10月の平日の夕方。横浜創学館高校(横浜市)で授業を終えた2年生の男女4人が、オンラインでつないだオーストラリアのブリスベンに住む英語講師の講義を受けた。
同校は7月に、世界で教育事業を展開するイー・エフ・エデュケーション・ファースト・ジャパン(EFジャパン)と、国際教育プログラムの共同開発などで協定を締結。この日はEFブリスベン校で教える専属講師が、動物に関する英熟語や日常生活の表現について、英語でレッスンした。
参加したのは、9月下旬から3カ月間の予定で米シアトルに留学するはずだった生徒の一部だ。「留学の代替案として、いまできることをやってみた。海外に住む先生のレッスンは生徒の刺激になるだろう」と、国際室長の梶奈穂子先生(英語科)は初めての試みの狙いを語る。

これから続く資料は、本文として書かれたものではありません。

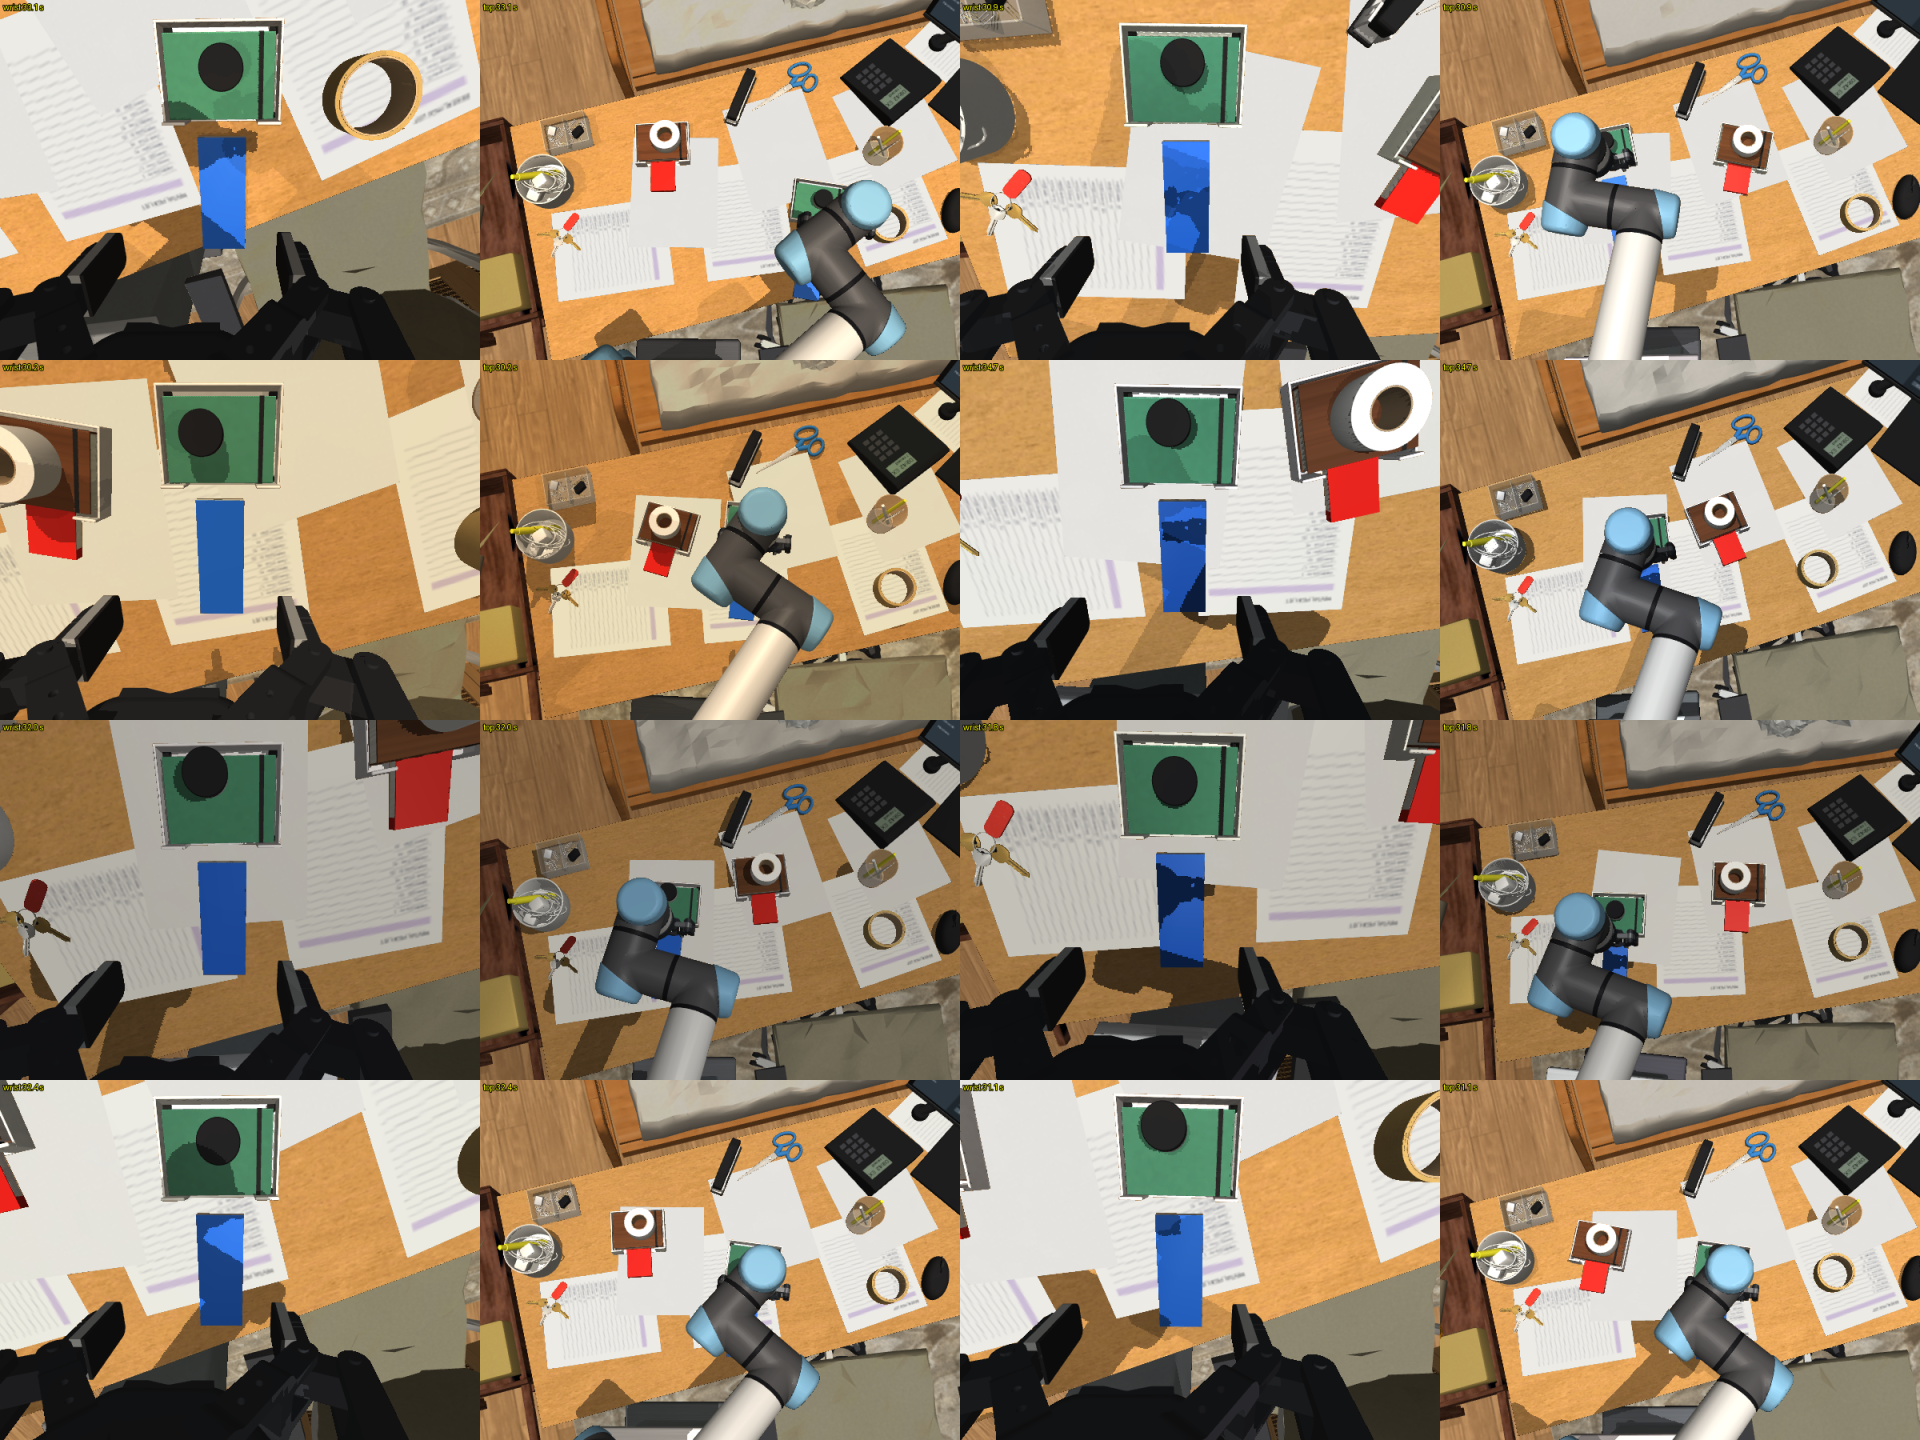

「画面越しでも海外の先生は雰囲気が違った」と語る村上琳さんは、幼少時に米国に住んでいた。「きちんと文化を学びたい。留学が先送りになっても、ぜひ行きたい」とモチベーションが高まったようだ。
趣味のダンスをきっかけに海外への興味を強めた栗田詩響君は「英語がすぐに出てこなかった」と悔しさをにじませた。留学を通じ英語力向上を期待する一方で、留学が来春以降に先送りとなった場合「大学受験も心配」とためらいもみせる。
オンラインで海外大と共同学習
「留学経験を完全に置き換えることはできないが、かなりのことができることがわかった」。東洋大学国際学部の芦沢真五教授は、コロナ下での世界のオンライン教育の実情や国際教育交流の展望について、国内外の教育者らと議論を重ねた結果、こう言い切る。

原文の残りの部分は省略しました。